My child is gone, yet everywhere I go there are reminders. I see glimpses of them, memories, in places we went to together. Sometimes I can’t bear to visit there again because it’s too painful to see that place without my child in it. Other times I go there just to feel closer to them by being in a place where my child once stood.

Large group gatherings can be hard so I often avoid them. Sometimes I feel people’s eyes on me, watching me. I feel like they are whispering, “There’s the woman whose child died.” Plus they get uncomfortable when I cry, even though it doesn’t make me uncomfortable to be crying. Their stares and whispers cause me to be even more grateful for my friends who “get it”, but sometimes I don’t even have the energy to be around them. I get through each day, and that is an accomplishment in itself.

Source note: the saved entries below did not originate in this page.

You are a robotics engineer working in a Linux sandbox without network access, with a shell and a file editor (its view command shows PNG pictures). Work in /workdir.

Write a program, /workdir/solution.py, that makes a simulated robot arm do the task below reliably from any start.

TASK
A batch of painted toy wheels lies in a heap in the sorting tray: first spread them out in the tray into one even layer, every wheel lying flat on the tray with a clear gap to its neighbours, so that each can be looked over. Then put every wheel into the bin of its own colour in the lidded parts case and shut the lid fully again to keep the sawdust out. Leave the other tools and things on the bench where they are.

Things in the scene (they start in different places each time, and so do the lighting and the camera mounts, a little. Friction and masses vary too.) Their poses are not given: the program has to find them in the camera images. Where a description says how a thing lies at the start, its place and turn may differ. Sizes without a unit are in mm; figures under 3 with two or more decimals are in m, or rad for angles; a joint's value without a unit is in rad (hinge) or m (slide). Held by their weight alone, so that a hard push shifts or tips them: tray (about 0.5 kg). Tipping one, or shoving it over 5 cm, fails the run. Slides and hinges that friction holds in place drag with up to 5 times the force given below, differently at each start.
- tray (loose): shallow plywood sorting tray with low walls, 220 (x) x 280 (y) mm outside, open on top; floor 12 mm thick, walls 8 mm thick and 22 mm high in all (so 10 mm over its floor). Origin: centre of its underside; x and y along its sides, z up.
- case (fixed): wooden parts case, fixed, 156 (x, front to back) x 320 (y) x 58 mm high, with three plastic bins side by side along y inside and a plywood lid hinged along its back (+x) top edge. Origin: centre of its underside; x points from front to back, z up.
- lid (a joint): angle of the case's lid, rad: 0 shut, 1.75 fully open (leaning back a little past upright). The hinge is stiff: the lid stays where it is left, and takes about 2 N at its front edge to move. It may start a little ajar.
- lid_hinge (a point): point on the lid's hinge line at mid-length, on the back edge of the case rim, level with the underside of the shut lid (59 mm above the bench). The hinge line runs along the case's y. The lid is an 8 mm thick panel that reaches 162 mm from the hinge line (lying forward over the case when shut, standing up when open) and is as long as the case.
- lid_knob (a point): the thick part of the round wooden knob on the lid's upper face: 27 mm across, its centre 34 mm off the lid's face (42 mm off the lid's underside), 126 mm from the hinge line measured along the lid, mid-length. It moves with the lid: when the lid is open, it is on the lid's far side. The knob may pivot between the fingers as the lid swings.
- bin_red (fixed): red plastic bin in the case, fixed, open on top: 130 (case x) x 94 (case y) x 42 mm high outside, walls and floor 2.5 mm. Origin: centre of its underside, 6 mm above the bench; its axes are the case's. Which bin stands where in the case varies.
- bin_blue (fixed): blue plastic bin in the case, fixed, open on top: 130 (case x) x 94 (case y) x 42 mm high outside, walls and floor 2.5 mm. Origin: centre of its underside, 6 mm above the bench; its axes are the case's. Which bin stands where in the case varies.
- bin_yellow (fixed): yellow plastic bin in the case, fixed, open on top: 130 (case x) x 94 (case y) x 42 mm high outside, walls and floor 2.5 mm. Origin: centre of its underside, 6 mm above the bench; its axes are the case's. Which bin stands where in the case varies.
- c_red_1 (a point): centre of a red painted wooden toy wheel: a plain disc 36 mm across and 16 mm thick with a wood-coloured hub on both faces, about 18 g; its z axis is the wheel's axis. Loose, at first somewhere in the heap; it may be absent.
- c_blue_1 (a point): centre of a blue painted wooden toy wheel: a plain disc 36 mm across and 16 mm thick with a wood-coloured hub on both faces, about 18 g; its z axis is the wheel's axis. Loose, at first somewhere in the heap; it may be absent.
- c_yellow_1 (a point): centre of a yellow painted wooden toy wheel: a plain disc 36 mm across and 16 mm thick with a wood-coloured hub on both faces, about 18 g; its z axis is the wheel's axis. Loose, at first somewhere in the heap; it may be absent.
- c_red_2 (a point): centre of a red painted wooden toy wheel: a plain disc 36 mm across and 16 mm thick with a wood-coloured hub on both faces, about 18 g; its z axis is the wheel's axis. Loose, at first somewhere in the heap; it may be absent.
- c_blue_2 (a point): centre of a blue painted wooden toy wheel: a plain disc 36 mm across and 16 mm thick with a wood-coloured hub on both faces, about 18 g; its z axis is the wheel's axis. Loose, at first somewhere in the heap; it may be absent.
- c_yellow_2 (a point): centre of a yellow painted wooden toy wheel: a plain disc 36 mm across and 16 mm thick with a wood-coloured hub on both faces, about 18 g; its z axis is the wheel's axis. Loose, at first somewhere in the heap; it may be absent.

There are other people besides me who miss my child, but they miss me as well. They expect me to be the same person I was when my child was here, even though sometimes I don’t remember who that was anymore. They think that once enough time has passed I should “move on.” Or they expect me to do things I used to do, and get back to life as normal. Don’t they know that without my child NOTHING is normal? There are days I just can’t pretend to be “normal”. Sometimes the grief is so heavy that I can barely even lift my head from the weight of it.

I wish people would stop telling me, “Your child is in a better place.” I know they mean well, but it is in no way comforting to hear those words. It hurts, because there is no other place I want my child to be except with me.

Then there are the people that avoid me because I remind them that life is fragile. They would rather not think about such things. Negative emotions like sadness makes them uncomfortable. They don’t know what to do when something can’t be fixed, or they are afraid that they will say something that will cause me to cry. They think that means I am upset with them. Actually, I cry all the time. I wish they knew that if something they said makes me cry that usually doesn’t mean they said the wrong thing. It just means I am crying. I am strong enough to cry in front of other people and let them see me at my most vulnerable. Yet often other people are the ones not strong enough to allow me to cry. They want me to stop so that they are more comfortable. So I just stay home and keep to myself, because that is less exhausting than having to wear a mask all the time. Plus hiding my pain for the sake of other people’s comfort feels like I am being disrespectful to the memory of my child.

All around me people keep going about their day-to-day lives, and for them everything is the same. The world keeps turning and I am expected to be a part of it even though, for me, everything is different. In the most difficult moments I wonder~ how can I go on if my child is gone? Why would I want to? And then I remember the faces of the people in my life, the people that I love. I remember that they love me back, and that helps ease the sting a little bit.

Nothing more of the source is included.